Sociedad e individualización

Por José Mármol

José-Mármol

Santo Domingo-Nuestro mundo es una inagotable cantera de paradojas vitales. Tenemos sueños que derivan en pesadillas. Y tenemos pesadillas que, paradójicamente, a veces quisiéramos que llegasen a ser realidades.

Nuestros jóvenes, que solemos encasillar bajo la noción de millennials, los más recientes, los nativos digitales, dado que les ha cambiado radicalmente el escenario económico, jurídico-político, social y cultural que conocimos, por ejemplo, los nacidos en los años sesenta, y tienen ante sí una sociedad que establece en la vertiginosidad y obsolescencia calculada de la racionalidad tecnológica y en la revolución digital sus prioridades existenciales, poseen una cosmovisión, una política y estrategia de vida, así como una particular manera axiológica de relacionarse con su entorno y con sus conciudadanos.

Antes de los cambios provocados por la caída del Muro de Berlín, en 1989, y el desmoronamiento sucesivo de la antigua URSS, el discurso sociológico marxista dividía a los hombres y mujeres entre explotadores y explotados.

La construcción de un nuevo sujeto y de un nuevo espacio social dependía de la liberación de la explotación, que luego terminó en una farsa.

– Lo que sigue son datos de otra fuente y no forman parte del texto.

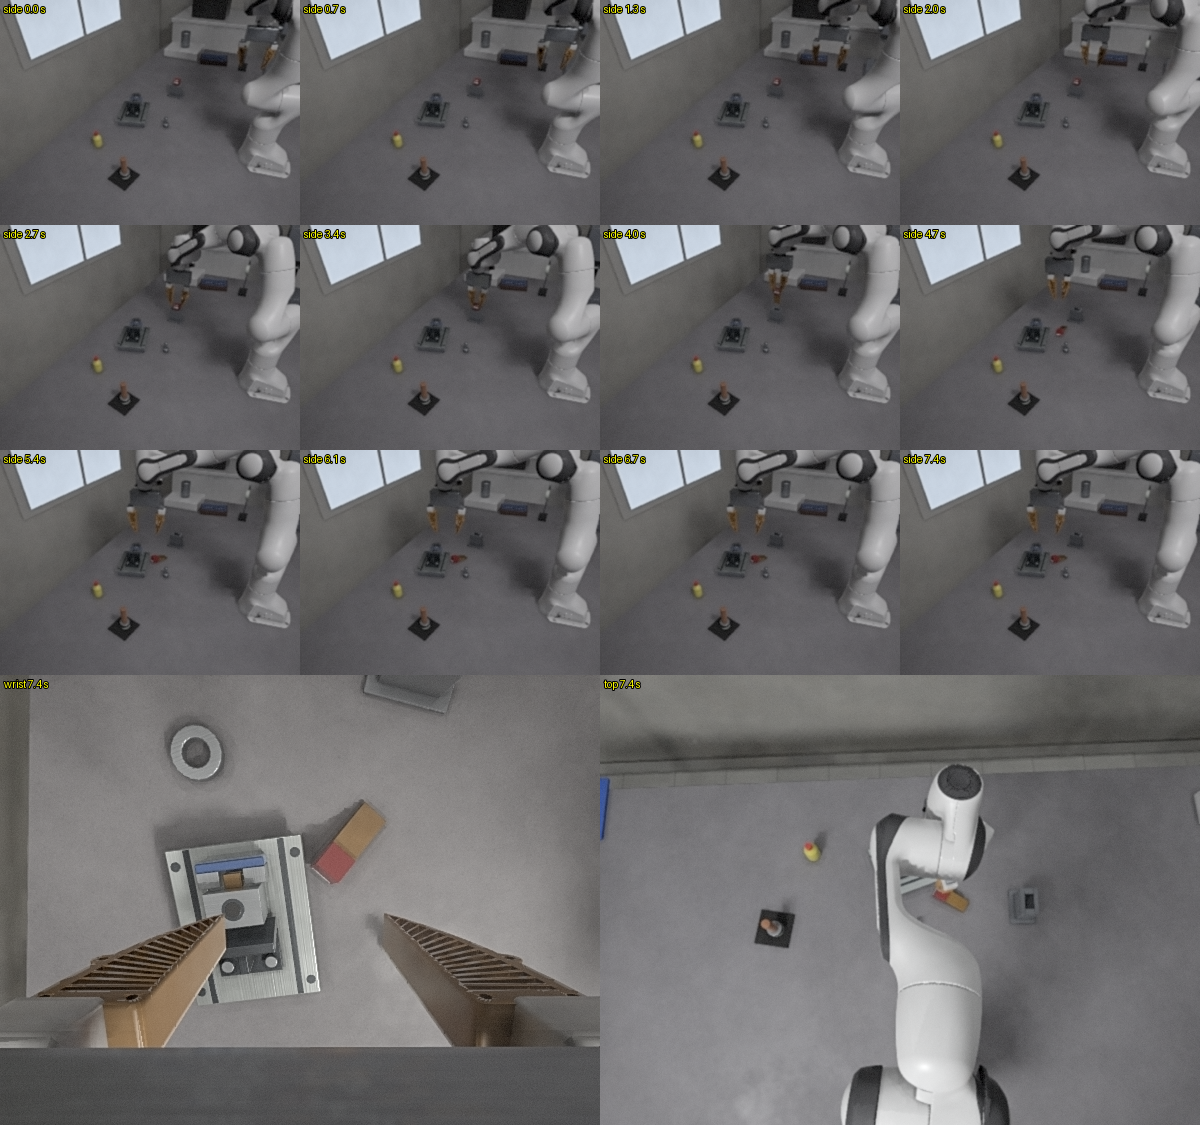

Hoy esto ha cambiado.

El nuevo discurso sociológico tiene múltiples maneras de dividir a los hombres y mujeres, siendo las de mayor connotación las relativas a la diferencia entre privilegio y exclusión, ciudadanos globales y ciudadanos locales, los de arriba (decisores) y los de abajo (seguidores), fieles e infieles, nacionales y extranjeros, occidentales y orientales, entre otros.

El grave problema de la desigualdad económica y social que padece nuestro mundo tiene en la exclusión la cuadratura de su círculo. En la inequidad, el talento es universal; las oportunidades no.

La sociedad que estamos legando a nuestros jóvenes se caracteriza, además, por la pérdida de derechos sociales que, mal que bien, fueron provistos por fracasados Estados providenciales o de bienestar común, para devenir en retos individuales y cuidado de sí mismo del ciudadano; la tendencia a la globalización y, consecuentemente, debilitamiento de los ideales y las identidades nacionales, fragilidad de las políticas locales frente a poderes globales, y los artilugios de la mano invisible del mercado neoliberal; la preeminencia de los capitales foráneos, volátiles y sin rostro; el cierre o venta progresivos de industrias tradicionales o bajos salarios; trabas a los emprendimientos solidarios; la contratación de mano de obra barata, sin importar la nacionalidad; flexibilidad en las condiciones de empleo, a tal punto que nuestros jóvenes, no solo no consiguen, sino que tampoco quieren empleos fijos y duraderos, prefiriendo contratos por proyectos, lo cual favorece la desregulación del mercado laboral y anula compromisos; la pérdida de la solidaridad y del vínculo que, producto del compañerismo en la fábrica o la empresa, cohesionaba intereses sociales y humanos, y una lamentable involución en la jerarquía de valores, que hace sucumbir el nosotros para priorizar al yo, entre otros.

Si ese es el escenario legado a nuestros jóvenes, ¿cómo pedirles que piensen en un mundo mejor para todos y no en un mundo mejor para cada quién, en función de su propio e individual esfuerzo?

Les hemos ido dejando una sociedad que perdió sus espacios de intereses y valores comunes, los que abonaban la posibilidad de conquistas sociales colectivas, para derivar en una selva de altos edificios sin aliento personal, amplias avenidas para individuos y muchedumbres solitarios y un amasijo creciente de volátiles artefactos tecnológicos, hábiles para la conectividad y la información, pero, huérfanos para la comunicación.

La individualización rampante podría empujar a nuestros jóvenes profesionales, aunque no quieran y sean más solidarios y ambientalistas, a un canibalismo laboral.

El futuro del trabajo podría representar un ecosistema tecnológico y tecnocrático deshumanizado.